Pressures played down as private sector sticks with 9% export growth
VOLATILITY in the baht and the flare-ups of trade wars have been dismissed by corporate Thailand as diverting the export sector from expectations of at least 9 per cent growth for the year.
The private sector is encouraged by the rising shipments of agricultural and manufacturing products, despite the baht movements, trade conflicts and a trend for rising interest rates in parts of the world.
After a meeting of the Pracha Rat working group on the promotion of trade, service and overseas investment (D4) with over 40 export-related state and private units, Commerce Minister Sontirat Sontijirawong said the private sector has forecasted this year’s export growth at 9 per cent to about US$250 billion, based on the continuous growth in many industries.
Shipments of manufacturing products are expected to climb 11 per cent while exports of agricultural and agro-processing products are estimated to rise by 5 per cent this year.
However, private-sector concerns exist with the US-China trade war and further trade retaliations from other countries. They also suggested that measures to curb excessive volatility of the baht should be implemented and the Thai policy rate should be maintained.
“It’s good news that (Thai) exporters will continue to expand shipments in the latter half of this year with growth estimated at 9 per cent,” Sontirat said.
The Ministry of Commerce has maintained its forecast for this year’s export growth at 8 per cent and the figure will be reviewed in October.
Currently, the prices of agricultural products are highly volatile due to from natural disasters and increases in global production, Sontirat said.
Thai sugar exports, with its current price at 11-year low, is still rising. Total export this year is expected to inch higher by 0-2 per cent to $2.6 billion, he said.
Shipments of rice are projected to advance by 8 per cent to $5.6 billion while exports of food products are estimated to surge by 10 per cent to $20.2 billion.
Exports of tapioca products are expected to edge up slightly by 2 per cent to $2.85 billion this year due to low production. However, rubber export is expected to fall by 10 per cent to $5.45 billion due to falling global price.

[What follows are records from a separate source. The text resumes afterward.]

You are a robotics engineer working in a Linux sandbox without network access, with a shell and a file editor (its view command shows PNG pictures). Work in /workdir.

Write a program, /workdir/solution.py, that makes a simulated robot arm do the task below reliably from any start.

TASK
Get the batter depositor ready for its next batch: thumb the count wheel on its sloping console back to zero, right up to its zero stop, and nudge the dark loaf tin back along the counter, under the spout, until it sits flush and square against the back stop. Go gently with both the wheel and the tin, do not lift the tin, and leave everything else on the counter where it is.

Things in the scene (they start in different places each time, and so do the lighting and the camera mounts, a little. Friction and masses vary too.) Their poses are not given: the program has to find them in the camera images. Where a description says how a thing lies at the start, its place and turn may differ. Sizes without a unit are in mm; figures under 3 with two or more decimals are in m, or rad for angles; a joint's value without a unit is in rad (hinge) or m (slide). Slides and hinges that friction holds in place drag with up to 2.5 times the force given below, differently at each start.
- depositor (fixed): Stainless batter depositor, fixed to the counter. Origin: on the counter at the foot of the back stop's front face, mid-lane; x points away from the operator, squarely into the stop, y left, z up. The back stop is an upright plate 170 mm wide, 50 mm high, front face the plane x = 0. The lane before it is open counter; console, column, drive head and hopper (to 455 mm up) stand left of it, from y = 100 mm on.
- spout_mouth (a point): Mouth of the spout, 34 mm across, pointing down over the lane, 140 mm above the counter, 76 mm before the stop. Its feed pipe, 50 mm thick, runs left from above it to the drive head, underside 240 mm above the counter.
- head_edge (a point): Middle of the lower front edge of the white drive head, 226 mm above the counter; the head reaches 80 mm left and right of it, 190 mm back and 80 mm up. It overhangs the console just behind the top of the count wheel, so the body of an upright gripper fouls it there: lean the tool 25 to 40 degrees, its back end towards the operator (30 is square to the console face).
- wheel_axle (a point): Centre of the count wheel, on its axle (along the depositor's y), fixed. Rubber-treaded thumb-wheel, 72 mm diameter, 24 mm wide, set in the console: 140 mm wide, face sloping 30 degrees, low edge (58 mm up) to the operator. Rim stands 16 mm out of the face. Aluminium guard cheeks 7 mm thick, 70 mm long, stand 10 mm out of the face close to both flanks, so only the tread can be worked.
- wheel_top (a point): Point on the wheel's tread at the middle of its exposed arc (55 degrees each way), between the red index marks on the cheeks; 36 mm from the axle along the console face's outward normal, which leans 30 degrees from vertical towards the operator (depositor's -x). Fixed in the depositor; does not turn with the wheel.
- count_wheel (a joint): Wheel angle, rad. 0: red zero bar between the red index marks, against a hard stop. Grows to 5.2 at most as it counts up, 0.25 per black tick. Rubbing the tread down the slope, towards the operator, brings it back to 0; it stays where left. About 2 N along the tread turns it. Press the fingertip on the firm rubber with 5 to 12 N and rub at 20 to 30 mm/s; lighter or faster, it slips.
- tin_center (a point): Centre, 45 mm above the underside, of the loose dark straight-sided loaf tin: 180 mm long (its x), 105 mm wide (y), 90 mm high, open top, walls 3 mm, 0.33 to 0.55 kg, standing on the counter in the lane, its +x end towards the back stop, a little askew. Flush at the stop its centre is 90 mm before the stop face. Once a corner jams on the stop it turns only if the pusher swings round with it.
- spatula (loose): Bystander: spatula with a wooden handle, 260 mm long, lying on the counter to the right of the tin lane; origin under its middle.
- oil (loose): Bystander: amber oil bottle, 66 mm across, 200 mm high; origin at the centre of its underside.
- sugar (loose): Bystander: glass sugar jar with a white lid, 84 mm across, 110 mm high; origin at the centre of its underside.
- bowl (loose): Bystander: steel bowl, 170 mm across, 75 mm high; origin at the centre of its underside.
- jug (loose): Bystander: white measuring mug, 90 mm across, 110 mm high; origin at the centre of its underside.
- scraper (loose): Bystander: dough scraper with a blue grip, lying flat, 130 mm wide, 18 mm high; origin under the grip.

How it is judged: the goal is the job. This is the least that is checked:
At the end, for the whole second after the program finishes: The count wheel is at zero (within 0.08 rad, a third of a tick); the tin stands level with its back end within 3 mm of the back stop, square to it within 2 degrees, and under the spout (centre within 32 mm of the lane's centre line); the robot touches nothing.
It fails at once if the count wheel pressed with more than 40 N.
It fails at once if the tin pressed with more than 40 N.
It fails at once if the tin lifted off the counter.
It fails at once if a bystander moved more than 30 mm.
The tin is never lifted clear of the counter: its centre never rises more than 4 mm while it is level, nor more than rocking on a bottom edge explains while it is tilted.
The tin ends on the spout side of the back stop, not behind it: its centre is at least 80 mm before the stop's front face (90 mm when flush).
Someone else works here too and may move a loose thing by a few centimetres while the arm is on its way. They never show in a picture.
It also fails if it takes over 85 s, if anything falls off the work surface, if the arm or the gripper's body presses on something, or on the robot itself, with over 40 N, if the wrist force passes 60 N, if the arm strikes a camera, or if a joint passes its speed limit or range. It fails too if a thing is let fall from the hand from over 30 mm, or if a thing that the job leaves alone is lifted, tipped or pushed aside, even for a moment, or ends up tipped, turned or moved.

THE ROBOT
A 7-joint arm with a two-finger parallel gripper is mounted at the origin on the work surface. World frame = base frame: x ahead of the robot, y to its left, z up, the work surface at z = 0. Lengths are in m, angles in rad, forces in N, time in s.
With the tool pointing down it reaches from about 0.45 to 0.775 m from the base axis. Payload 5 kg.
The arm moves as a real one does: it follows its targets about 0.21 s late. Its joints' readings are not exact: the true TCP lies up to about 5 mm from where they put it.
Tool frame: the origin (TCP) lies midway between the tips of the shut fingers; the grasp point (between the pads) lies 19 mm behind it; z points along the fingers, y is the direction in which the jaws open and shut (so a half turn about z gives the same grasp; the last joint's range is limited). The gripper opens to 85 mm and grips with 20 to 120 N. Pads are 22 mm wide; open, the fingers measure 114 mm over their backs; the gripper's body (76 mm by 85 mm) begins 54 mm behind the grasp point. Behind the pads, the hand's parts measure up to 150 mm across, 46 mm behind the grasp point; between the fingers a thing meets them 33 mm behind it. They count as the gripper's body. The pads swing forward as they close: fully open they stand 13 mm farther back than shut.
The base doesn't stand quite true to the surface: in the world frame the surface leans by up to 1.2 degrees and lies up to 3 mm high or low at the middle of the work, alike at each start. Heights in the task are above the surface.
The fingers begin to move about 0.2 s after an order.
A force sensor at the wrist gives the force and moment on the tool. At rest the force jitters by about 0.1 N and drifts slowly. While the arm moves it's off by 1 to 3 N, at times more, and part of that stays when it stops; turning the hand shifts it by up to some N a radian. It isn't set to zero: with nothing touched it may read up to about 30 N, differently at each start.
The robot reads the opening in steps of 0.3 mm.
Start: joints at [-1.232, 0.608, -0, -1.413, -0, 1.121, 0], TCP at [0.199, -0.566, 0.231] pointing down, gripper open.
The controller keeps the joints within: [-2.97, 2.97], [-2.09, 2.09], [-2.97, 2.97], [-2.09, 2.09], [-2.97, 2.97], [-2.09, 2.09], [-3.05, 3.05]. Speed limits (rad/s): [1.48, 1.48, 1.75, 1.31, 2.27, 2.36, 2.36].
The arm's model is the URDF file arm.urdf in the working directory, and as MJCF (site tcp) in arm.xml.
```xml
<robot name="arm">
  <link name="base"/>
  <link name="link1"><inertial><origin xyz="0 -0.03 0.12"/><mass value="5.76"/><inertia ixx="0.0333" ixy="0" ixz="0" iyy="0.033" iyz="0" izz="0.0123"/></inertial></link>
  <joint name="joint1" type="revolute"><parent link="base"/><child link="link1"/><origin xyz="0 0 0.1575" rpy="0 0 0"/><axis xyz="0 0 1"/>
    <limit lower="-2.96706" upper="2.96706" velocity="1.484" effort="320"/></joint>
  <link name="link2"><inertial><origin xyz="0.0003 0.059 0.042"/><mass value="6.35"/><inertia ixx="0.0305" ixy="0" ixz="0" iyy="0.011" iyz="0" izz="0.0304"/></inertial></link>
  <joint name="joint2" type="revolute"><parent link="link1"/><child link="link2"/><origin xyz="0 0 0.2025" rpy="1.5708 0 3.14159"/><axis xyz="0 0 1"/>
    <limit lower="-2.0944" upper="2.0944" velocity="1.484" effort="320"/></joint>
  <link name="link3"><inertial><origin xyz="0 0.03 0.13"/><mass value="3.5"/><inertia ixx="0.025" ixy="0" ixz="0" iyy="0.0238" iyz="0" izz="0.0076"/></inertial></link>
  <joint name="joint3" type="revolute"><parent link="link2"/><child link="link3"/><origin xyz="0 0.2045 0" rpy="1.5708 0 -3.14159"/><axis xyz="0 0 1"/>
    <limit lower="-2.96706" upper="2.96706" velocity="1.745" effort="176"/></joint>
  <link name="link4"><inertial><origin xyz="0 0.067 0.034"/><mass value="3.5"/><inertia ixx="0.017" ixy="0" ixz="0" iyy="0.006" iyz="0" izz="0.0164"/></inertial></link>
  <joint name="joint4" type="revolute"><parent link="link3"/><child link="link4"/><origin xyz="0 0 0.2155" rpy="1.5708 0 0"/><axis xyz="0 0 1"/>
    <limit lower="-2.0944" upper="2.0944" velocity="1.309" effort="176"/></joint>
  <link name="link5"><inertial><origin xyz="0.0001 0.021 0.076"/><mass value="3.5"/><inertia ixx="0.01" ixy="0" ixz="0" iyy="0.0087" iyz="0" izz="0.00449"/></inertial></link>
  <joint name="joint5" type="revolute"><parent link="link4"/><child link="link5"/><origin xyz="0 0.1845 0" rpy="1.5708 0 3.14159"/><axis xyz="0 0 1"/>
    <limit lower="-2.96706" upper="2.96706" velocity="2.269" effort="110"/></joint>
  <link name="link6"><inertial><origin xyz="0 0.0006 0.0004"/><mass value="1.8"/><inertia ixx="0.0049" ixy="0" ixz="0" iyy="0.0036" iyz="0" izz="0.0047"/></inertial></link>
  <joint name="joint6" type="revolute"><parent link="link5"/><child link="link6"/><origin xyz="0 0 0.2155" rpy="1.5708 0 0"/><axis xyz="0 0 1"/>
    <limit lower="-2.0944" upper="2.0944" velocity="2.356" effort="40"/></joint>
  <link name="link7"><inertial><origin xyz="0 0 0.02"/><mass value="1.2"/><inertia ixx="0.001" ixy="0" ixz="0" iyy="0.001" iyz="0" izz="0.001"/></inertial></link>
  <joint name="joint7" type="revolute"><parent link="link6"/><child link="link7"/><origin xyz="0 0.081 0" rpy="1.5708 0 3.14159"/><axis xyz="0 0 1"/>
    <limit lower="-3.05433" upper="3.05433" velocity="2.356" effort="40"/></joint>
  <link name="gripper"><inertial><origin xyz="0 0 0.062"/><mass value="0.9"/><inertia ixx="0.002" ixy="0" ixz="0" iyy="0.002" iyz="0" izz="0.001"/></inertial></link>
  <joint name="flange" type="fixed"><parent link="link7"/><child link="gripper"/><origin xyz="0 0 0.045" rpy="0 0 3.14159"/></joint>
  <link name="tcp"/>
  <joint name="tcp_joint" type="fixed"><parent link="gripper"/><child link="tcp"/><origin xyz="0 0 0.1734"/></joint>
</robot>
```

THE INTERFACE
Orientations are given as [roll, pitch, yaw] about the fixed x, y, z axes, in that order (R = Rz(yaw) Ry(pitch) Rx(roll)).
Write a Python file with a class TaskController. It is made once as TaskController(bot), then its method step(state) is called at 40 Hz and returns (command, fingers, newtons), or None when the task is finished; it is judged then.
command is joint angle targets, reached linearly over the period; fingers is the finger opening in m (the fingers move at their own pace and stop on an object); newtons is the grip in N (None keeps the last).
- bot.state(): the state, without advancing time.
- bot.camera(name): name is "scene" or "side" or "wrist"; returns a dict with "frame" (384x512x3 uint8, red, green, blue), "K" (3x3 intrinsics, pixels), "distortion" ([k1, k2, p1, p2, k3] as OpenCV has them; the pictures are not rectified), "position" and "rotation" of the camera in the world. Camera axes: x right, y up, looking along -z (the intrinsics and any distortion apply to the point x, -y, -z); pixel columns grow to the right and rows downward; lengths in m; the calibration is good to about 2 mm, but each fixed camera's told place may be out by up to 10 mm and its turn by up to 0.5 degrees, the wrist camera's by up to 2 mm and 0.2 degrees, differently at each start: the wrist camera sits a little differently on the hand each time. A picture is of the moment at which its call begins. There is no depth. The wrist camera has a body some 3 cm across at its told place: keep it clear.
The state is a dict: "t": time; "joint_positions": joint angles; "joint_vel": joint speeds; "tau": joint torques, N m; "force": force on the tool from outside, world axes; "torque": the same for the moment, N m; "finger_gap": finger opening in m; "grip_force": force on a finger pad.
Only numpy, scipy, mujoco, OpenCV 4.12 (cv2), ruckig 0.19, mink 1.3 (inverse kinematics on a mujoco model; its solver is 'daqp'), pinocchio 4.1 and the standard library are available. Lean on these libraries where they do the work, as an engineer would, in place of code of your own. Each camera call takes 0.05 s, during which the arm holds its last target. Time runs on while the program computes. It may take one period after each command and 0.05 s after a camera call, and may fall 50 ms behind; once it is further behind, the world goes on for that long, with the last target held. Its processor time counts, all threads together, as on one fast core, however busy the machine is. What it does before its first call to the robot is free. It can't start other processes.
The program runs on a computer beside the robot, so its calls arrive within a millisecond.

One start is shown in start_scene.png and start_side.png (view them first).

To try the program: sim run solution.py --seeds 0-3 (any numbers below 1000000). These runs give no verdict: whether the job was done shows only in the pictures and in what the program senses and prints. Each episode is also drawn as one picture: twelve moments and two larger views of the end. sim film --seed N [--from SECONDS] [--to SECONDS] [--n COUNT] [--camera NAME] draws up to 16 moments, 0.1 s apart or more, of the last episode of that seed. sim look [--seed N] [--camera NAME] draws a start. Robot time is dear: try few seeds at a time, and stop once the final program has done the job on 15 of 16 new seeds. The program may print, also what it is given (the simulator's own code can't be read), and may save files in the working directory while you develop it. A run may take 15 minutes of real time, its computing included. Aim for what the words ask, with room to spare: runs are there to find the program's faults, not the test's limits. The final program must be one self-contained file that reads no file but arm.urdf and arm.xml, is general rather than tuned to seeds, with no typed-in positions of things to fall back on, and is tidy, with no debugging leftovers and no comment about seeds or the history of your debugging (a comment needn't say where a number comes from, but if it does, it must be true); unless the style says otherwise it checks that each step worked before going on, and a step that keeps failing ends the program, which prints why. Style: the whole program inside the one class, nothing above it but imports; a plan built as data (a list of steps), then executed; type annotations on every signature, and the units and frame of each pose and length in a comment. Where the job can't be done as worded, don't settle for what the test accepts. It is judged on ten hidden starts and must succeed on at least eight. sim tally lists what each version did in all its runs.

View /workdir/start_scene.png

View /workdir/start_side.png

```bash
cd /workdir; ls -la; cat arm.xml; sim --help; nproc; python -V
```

Among manufacturing products, shipments of electronics products are expected to surge by 12 per cent to $41.2 billion, automobiles and parts by 18 per cent to $40.5 billion, electrical appliances by 6 per cent to $25 billion and plastic pellets by 12 per cent to $14.2 billion.
Sanan Angubolkul, vice chairman of Board of Trade of Thailand and head of the private sector in D4, said that purchase orders have continued to come in the latter half of this year but the figure may not be as high as that in the first half due to last year’s high base in export value.
In the second half of this year, Thai export is forecast to grow 7 per cent with estimated rises of 9 per cent in manufacturing products and 5 per cent in agricultural/agro-processing products. Combined the estimated growth in the latter half with an 11 per cent increase in Thai export in the first half, it is possible to see export growth of 9 per cent to $257.95 billion.
The private sector remains concerned and wants the authorities to leave the policy rate unchanged so that the baht will not be affected, while no short-term impact has been seen yet from the US-China trade war, he said.
He declined to forecast next year’s Thai export due to uncertainties, particularly US President Donald Trump’s policies and trade retaliations of major economic powers extending from the United States, China, Europe and Asean.